Names and prayers
Music by Victoria Jordanova, reviewed by PATRIC STANDFORD
Innova innova 614
|
|
Described as 'composer and performer' and the creator of 'graceful and surreal expressions of haunting beauty' Jordanova is an American, born in the former Yugoslavia, with degrees from Belgrade conservatory and Michigan State, and a past holder of a Langley Fellowship to New York University. She plays the harp as well as the piano, and made a Requiem for Bosnia in 1993 which apparently aroused some enthusiastic listener response.
A decade later comes this follow-up composition, Outer Circles, a 'sound sculpture' in seven sections, inspired by the '9-11 Commemorative Net' broadcast around the world on the second anniversary of the tragedy by amateur radio operators. The collage of names and prayers in many languages follows the belief that by whispering these, communication can be made with the departed.

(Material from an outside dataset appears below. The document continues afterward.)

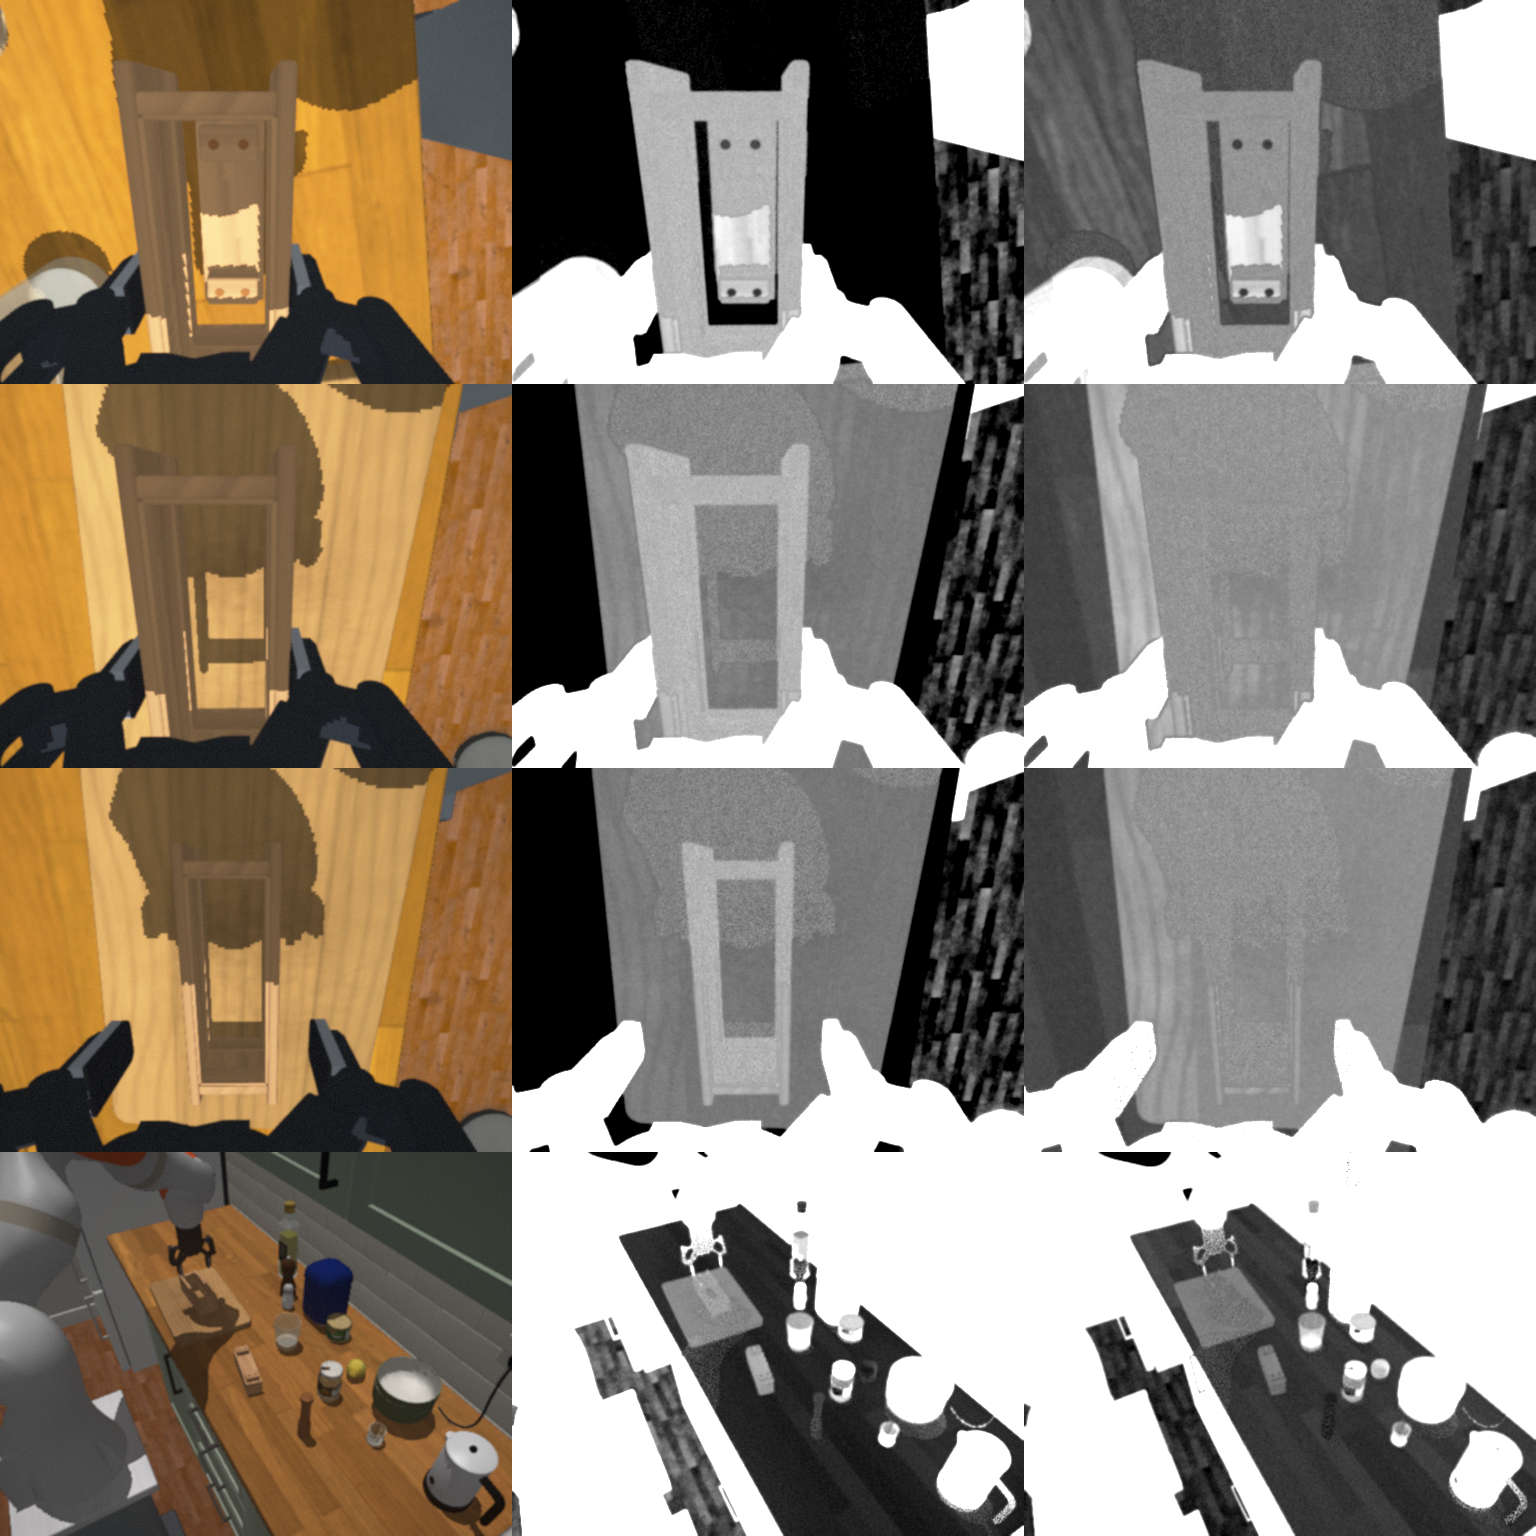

The work lasts about 40 minutes (though some track timings are quite inaccurate) and could, in the right frame of mind, be appealing
[listen -- track 1, 0:30-1:27].
But by half time the appeal is fast diminishing
[listen -- track 4, 0:00-1:00].
There is an additional shorter work, also a computer creation, described as a coda to Outer Circles. Le Campane is the sound of bells, assisted by harp harmonics to evoke an image of a 12th century church at the centre of a small Italian town
[listen -- track 8, 0:00-0:37]
receding into the background as the wind and sea take over
[listen -- track 8, 5:09-6:10].
But outside incidental theatre or film sound, this is all very empty both technically and artistically.